Last summer, things looked very different. Many companies that initially filed suits at the German local divisions had submitted them in German. Many of these were prepared before the UPC started on 1 June, with the German government only enacting the now-valid rule that the German local divisions may also hear cases in English following the court’s launch.
According to the first survey of case numbers by the UPC, at the end of 2023, parties still filed 49% of cases in German. Only 40% were filed in English, with parties filing the remaining cases in Dutch, French and Italian.
Between November 2023 and the end of February 2024, more cases were filed in English: but German still dominates as the language of proceedings. ©Unified Patent Court
However, a JUVE Patent analysis of the UPC’s publicly available information shows that, since November, the tide is turning in favour of English. This includes infringement proceedings and applications for provisional measures, as well as isolated revocation actions. Counterclaims for revocation do not play a role.
While, at the end of October, 42 actions were pending in German and only 37 in English, the UPC published 50 new cases in its case search between the beginning of November and 12 March. Of these, plaintiffs filed 24 cases in English and only 21 in German. Parties also filed three in French and one in Dutch.

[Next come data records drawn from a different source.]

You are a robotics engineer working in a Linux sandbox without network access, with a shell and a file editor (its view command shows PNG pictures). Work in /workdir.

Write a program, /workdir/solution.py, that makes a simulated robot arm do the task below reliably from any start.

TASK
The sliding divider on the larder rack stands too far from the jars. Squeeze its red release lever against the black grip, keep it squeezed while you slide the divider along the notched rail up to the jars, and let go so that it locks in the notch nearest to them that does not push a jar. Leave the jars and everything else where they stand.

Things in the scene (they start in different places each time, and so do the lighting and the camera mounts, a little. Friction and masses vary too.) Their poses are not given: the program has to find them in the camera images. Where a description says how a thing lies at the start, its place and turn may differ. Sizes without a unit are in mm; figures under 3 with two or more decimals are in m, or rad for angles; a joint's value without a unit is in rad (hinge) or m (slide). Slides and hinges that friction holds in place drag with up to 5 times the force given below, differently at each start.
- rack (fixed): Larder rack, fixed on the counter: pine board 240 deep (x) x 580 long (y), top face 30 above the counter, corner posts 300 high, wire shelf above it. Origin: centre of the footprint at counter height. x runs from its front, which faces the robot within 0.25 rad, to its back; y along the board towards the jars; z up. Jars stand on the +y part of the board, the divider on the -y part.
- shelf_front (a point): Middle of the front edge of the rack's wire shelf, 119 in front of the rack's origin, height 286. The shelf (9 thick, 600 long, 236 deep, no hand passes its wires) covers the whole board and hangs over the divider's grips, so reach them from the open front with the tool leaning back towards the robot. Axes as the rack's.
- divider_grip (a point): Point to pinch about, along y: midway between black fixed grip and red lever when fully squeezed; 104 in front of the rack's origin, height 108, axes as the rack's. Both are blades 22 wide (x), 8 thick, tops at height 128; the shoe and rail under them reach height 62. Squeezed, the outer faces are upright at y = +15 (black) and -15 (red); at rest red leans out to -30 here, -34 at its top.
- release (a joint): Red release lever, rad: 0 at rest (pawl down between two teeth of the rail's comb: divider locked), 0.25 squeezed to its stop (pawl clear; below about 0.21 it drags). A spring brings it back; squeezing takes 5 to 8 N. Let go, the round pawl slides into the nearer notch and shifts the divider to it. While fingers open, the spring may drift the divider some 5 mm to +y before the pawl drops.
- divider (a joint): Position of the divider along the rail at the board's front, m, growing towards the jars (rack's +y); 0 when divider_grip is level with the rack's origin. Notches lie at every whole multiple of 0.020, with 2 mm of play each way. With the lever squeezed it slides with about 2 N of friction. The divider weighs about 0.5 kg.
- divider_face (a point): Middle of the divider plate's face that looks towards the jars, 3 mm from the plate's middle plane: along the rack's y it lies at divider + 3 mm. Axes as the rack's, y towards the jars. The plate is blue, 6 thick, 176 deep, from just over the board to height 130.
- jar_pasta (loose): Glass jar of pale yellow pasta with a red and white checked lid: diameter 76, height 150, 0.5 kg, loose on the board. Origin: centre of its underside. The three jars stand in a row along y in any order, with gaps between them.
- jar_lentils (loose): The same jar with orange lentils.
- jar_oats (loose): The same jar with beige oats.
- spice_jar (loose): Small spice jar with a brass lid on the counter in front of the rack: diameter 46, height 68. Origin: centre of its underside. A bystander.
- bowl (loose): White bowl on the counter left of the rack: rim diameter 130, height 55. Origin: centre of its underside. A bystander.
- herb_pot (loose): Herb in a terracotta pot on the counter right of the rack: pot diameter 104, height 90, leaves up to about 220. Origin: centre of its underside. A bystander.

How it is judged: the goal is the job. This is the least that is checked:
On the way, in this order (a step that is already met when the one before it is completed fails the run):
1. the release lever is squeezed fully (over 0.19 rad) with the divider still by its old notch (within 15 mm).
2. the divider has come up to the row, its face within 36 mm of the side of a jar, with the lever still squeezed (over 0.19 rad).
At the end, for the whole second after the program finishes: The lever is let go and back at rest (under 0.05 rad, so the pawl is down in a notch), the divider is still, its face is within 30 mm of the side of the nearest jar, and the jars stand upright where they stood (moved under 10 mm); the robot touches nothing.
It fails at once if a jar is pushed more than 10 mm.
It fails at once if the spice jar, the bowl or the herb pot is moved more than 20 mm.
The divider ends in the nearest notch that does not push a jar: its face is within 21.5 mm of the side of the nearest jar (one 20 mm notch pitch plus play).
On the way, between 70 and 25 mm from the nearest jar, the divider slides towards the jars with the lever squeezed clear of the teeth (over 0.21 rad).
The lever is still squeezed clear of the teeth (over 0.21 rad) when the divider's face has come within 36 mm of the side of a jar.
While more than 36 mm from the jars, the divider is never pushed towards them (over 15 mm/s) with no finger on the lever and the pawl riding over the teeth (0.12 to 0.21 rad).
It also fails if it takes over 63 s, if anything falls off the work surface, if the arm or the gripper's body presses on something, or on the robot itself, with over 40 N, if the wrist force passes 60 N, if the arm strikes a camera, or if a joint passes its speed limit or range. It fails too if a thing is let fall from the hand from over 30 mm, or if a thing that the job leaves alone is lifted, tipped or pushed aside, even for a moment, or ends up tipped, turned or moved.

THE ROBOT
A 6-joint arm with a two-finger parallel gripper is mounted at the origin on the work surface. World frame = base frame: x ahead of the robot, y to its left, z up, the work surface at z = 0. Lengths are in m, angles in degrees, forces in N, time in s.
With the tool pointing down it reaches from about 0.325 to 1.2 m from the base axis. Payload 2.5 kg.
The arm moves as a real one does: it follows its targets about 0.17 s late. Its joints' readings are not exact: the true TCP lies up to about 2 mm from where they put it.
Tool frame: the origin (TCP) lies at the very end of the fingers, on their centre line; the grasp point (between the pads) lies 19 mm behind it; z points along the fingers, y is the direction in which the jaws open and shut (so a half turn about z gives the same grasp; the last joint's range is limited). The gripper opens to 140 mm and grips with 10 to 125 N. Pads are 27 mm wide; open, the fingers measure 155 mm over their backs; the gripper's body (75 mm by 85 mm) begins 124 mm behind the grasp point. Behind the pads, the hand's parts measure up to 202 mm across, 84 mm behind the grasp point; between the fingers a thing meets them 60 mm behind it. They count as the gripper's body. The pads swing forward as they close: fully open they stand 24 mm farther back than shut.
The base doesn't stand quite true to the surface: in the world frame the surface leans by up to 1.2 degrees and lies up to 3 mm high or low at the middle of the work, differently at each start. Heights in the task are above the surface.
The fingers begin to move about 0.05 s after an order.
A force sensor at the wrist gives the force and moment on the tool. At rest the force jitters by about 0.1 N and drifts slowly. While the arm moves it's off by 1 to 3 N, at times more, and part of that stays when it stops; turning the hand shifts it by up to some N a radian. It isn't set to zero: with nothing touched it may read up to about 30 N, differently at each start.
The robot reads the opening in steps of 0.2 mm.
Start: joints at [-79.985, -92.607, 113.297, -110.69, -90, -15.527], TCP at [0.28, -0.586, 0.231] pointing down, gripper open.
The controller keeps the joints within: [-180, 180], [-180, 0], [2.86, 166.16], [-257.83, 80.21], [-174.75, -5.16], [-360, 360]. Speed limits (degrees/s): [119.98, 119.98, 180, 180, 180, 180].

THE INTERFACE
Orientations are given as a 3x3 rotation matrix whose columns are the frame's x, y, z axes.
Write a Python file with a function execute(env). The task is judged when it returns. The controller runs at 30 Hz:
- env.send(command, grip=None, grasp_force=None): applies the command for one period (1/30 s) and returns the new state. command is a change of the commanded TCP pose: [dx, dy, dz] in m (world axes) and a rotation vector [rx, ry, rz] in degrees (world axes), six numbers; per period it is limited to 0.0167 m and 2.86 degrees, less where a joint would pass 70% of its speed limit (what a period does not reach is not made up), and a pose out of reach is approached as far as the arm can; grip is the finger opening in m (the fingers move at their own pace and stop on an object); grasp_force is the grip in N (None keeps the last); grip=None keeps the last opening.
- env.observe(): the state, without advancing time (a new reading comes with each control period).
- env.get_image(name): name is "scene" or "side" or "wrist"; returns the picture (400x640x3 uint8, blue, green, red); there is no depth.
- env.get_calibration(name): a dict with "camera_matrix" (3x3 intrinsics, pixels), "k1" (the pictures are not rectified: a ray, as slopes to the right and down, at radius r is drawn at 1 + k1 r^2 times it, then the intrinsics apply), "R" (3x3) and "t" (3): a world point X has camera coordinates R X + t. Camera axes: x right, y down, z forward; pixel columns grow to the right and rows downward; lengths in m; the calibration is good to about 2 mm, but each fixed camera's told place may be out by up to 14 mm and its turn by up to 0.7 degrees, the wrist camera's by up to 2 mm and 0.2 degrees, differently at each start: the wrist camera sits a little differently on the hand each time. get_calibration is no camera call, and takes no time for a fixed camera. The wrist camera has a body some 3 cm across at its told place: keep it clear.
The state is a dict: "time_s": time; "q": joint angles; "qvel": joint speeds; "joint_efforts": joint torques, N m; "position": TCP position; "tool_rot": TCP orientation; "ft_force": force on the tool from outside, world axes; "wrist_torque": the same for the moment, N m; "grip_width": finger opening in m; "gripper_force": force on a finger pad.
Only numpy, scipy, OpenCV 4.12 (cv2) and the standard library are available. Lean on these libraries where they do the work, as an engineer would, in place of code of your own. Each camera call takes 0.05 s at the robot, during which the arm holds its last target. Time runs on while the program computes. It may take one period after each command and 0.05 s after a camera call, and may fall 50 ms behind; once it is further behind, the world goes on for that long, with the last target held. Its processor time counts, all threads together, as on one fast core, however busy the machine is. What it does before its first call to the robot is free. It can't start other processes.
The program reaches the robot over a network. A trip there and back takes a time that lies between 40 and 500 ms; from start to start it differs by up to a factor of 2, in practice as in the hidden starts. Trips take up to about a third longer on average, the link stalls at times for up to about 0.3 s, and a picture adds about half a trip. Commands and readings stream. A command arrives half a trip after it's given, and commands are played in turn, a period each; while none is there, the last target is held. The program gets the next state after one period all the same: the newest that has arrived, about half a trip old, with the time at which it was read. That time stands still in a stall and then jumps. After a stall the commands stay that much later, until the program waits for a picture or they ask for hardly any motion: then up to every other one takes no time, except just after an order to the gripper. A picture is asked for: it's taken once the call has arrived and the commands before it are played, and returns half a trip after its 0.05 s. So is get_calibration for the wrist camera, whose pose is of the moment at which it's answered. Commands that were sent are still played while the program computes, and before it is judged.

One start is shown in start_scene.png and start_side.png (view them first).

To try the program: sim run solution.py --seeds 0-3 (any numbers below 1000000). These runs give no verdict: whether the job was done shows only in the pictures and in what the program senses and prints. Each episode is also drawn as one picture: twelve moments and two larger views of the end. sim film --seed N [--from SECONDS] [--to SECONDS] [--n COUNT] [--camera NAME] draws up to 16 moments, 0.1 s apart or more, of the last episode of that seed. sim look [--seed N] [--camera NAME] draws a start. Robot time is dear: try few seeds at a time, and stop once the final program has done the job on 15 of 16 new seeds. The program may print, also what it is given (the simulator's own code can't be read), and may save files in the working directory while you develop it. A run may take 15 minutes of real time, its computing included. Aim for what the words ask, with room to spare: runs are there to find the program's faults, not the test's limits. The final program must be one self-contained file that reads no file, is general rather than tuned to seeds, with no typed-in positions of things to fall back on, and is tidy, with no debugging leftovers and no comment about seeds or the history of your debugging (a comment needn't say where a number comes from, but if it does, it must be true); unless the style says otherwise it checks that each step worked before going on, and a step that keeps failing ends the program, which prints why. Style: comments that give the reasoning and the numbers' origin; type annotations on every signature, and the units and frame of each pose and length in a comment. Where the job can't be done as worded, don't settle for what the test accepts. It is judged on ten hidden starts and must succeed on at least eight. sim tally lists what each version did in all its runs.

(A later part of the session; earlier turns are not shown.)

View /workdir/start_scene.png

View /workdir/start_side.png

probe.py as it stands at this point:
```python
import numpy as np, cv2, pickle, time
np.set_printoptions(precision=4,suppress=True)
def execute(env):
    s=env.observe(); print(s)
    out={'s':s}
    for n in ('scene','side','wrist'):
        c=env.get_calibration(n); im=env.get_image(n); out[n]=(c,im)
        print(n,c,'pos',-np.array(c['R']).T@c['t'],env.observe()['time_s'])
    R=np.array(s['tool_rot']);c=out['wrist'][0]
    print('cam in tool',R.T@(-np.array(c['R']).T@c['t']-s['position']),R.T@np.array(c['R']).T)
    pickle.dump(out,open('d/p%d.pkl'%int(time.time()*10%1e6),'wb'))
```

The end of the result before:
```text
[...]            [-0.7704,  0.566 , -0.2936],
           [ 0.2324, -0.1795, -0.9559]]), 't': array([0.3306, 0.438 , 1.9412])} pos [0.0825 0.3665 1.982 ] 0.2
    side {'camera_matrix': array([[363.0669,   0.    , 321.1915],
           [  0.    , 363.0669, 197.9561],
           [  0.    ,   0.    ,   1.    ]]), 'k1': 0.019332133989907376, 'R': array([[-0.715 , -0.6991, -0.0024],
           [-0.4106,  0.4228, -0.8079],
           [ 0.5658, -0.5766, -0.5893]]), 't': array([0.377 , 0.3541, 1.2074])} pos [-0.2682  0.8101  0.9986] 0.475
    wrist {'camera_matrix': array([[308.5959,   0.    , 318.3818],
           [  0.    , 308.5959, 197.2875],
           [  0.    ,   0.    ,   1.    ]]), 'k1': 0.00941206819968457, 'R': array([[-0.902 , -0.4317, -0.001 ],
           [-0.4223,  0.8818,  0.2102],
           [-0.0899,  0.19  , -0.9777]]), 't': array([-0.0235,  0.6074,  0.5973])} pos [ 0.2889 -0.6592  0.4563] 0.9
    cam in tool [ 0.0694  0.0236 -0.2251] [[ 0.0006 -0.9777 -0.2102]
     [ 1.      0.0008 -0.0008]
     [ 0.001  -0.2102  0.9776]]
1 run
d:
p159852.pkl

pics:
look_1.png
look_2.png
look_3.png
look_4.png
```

It is striking that parties suing at the Scandinavian division file lawsuits exclusively in English; at the Paris central and local divisions, companies also predominantly file in English.
Recently, however, the Mannheim, Munich and Düsseldorf local divisions have received several English-language lawsuits, including those filed by Network System Technologies against Texas Instruments, Audi and Volkswagen, by NEC against TCL, and by Motorola against Ericsson in Munich. In Düsseldorf, for example, Sanofi sued Amgen in English, as did Dexcom against Edwards Lifesciences.
Even before the court’s launch, the patent community conducted various discussions as to which language is correct for proceedings. It remains a hot topic among lawyers, patent attorneys, in-house representatives and UPC judges. Many experts foresee English becoming the language of proceedings in the long term; some UPC judges have recently expressed this view at conferences.
When preparing suits for the German local divisions, for example, the composition of the judges’ panel seems a decisive factor in whether a party will file in German or English. One patent lawyer says, “If we get the impression that the foreign judge does not have a perfect command of German, we play it safe and file in English.”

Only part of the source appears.